Peel split the Tories over corn. Gladstone split the Liberals over Ireland. The Democrats split over the Civil War, and a hundred years later over civil rights, Vietnam and the Soviet threat.
Will the GOP split over border security? The answer will be in tonight’s speech, which could be a huge boon for the president and the GOP, but could also be a disaster if the Adminsitration and Beltway experts refuse to take the base seriously.
The Washington Post today built upon a New York Times poll of last week that purports to show the country opposed to fencing along the border, with the Post arguing that:
Massive street demonstrations by illegal immigrants and their supporters against a House-passed bill to get tough on undocumented workers appear to have struck a sympathetic chord with most Americans. A New York Times/CBS poll last week found that 66 percent oppose the House’s measure to build hundreds of miles of fences along the southern border.
Here’s what the New York Times poll “found”:
About 60 percent of respondents said they favored the plan proposed by some Republicans in the Senate that would permit illegal immigrants who had worked in the United States for at least two years to keep their jobs and apply for citizenship. Just 35 percent endorsed the view of some conservatives that illegal immigrants should be deported. Two-thirds opposed building a 700-mile fence along the United States-Mexican border.
The Times’ poll is of almost no use without some glimpse of its questions and cross tabs.
But it could be of huge peril to the GOP if anyone believes it provides an effective argument against the fencing that must be the centerpiece of any real approach to border security.

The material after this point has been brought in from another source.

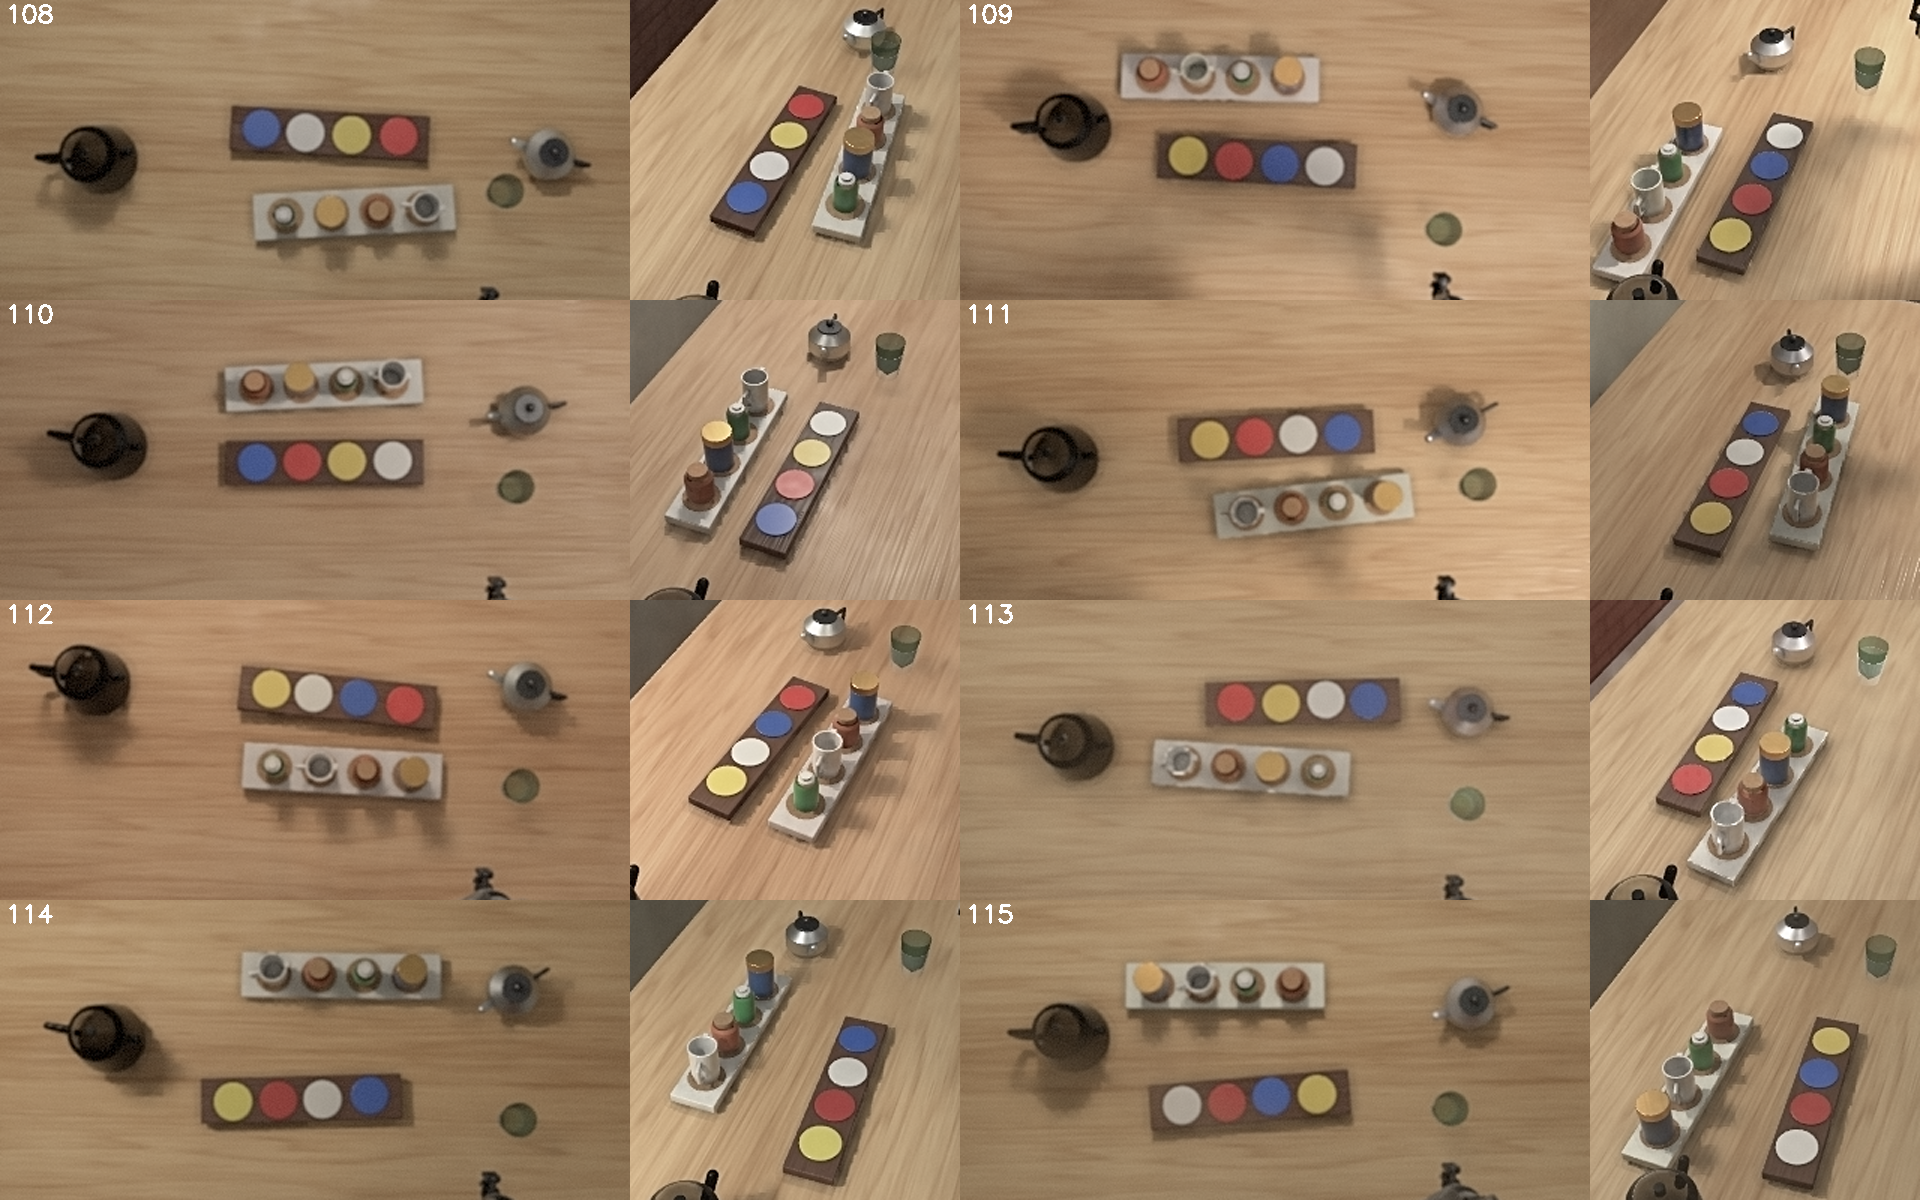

National Guard deployments may signal some temporary tightening of the border, but the refusal to embrace the House program to extend existing fencing by 700 miles, and to do so with a crash construction effort, will be to signal unseriousness on border security of a thorough-going sort. The border-security faction within the GOP is not to be confused with the anti-regularization movement, and wants only for the party and president to be serious about stopping the next 11 million illegal entrants, not deporting the millions already here.
But seriousness means fencing of the sort that has already worked in San Diego and elsewhere.
Majority Leader Frist had an extended interview with Wolf Blitzer yesterday, and conspicuous for its absence is any commitment to fencing:
BLITZER: Have you been told by the White House that this is in the president’s intention, to deploy or, at least, seek approval for the deployment of U.S. military forces to the border with Mexico?
FRIST: You know, I have not been in direct conversation. I have encouraged use of the National Guard, again, not the Army and not the other military, but the National Guard, which is traditionally under the auspices of the states. I’ve encouraged — I’ve encouraged strongly. I think that’s the least we can do.
Securing our borders is a federal responsibility. We need to act. We have failed miserably in the past. That was what we failed with in 1986, when we last gave amnesty but we didn’t secure our borders. This time, we’ve got to get it right.
BLITZER: Here’s what Harry Reid, your counterpart, the Democratic leader in the Senate, says about this notion. Listen to this.
(BEGIN VIDEO CLIP)
U.S. SENATOR HARRY REID (D-NV), MINORITY LEADER: As a result of the war in Iraq, so overextended, so depleted in numbers and in equipment, I don’t know how in the world we could ask them to have this additional burden, where they’ll have to be pulled out of various states around the country to go help with Katrina.
Now we have thousands and thousands Guard and Reserve troops in Iraq. Now we’re going to ask them to go to the border? I don’t think they are able to do that.
(END VIDEO CLIP)
FRIST: Well, you know, he’s wrong. The sort of whining and the moaning — we’ve go to secure our borders. We hear from the American people. We’ve got millions of people coming across that border. First and foremost, secure the border, whatever it takes. Everything else we’ve done has failed, we’ve got to face that. And so, we need to bring in, I believe, the National Guard. We need to put money in there. We’re doing that. We need to increase the number of border security agents. We’ve done that, and we’re going to continue to do that. But right now, for the short term, for all that to take effect, we have to have support, and it’s a federal responsibility, and the National Guard are the people to do it.
Senator Frist is right, the National Guard is the least that can be done, but he also refused to mention the fence, and I have to fear that tonight the president will make the smae mistake as the senator did, either by not mentioning it or by by suggesting a “virtual” fence would provide security.
If the president gives a nationwide, prime time speech and doesn’t embrace fencing when a vast number of his party’s regulars demand fencing, that will not only be ignoring them, it will be to reject them and their agenda. It will be a gift to Tom Tancredo and other anti-illegal immigration absolutists, an invitation to the Minutemen and their supporters to immediately dismiss the speech as window dressing.
Let’s hope the president and Karl Rove have figured this out: The way to end this debate is by doing the right thing: Fence and regularize, in that order, backed by the National Guard until the fencing can get done, with regularization to begin after the construction is complete.